Why “Soft Skills” Are Actually the Hardest Skills in Business
For years, skills like communication, empathy, listening, and trust-building have been grouped under the label “soft skills.” While well-intentioned, that label has quietly undermined their importance.
In practice, these skills are often treated as secondary to technical expertise — nice to have, but not essential. Yet in today’s workplaces, they are increasingly the difference between organizations that merely function and those that truly perform.
It may be time to retire the term soft skills altogether and recognize these capabilities for what they are: human skills — and powerful drivers of business outcomes.
The Problem With Calling Them “Soft”
Language shapes priorities. When skills are described as soft, they are easily perceived as optional, intuitive, or less rigorous than technical competencies.
Leadership thinker Simon Sinek has long challenged this framing. In his talks and writing, he emphasizes that skills like empathy, courage, listening, and trust are not personality traits people either have or don’t have. They are learned behaviours — and often some of the hardest to develop, especially under pressure.
There is nothing soft about:
Having difficult conversations
Leading through uncertainty
Creating psychological safety
Making values-based decisions when the stakes are high
These require discipline, self-awareness, and practice. They are human skills — and they are demanding.
“Soft Skills” Are Harder Than They Look
Another misconception is that so-called soft skills are easier to learn than technical ones. In reality, many leaders find the opposite to be true.
Human skills require:
Emotional regulation
Perspective-taking
Honest self-reflection
Comfort with discomfort
Consistent practice over time
You can teach someone a new system or process relatively quickly. Teaching someone to listen without defensiveness, give feedback with care, or lead with empathy takes intention and maturity.
A widely shared Forbes article by Amy Blaschka reinforces this point, noting that “soft skills” are often misunderstood and undervalued, despite leaders citing them as essential to career success and the future of work. The article highlights a hard truth: these skills are not supplemental; they are foundational.
Why Human Skills Drive Business Performance
Human skills are not abstract ideals. They directly influence how work gets done.

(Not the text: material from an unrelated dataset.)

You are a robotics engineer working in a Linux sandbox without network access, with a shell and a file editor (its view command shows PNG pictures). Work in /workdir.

Organizations with strong human skills tend to see:
Higher employee engagement
Better collaboration and decision-making
Lower turnover
Stronger leadership effectiveness
Greater adaptability during change
Trust, communication, and psychological safety determine whether teams share ideas, challenge assumptions, and learn from mistakes. Without these conditions, even the best strategies struggle to gain traction.
In other words, human skills determine whether technical expertise translates into results.
From Culture Conversation to Business Imperative
Human skills are often discussed under the umbrella of culture, which can unintentionally distance them from performance conversations. But culture is not separate from business outcomes. It is the environment in which every decision, interaction, and execution occurs.
When leaders prioritize human skills:
Conflict becomes more productive
Accountability becomes clearer
Feedback becomes more actionable
People are more willing to take responsible risks
These are not “nice” outcomes. They are competitive advantages.
A Needed Reframe
The term "soft skills" may be familiar, but it no longer reflects the realities of modern work. Reframing these capabilities as human skills better reflects their depth, difficulty, and impact.
As Simon Sinek often reminds leaders, leadership is not about being in charge — it is about taking responsibility for the people in your care. That responsibility is expressed through everyday human skills: listening, empathy, clarity, and trust.
Businesses that recognize this and invest accordingly are better equipped to perform, adapt, and endure.
Because business is human, and the skills that shape human behaviour at work are anything but soft.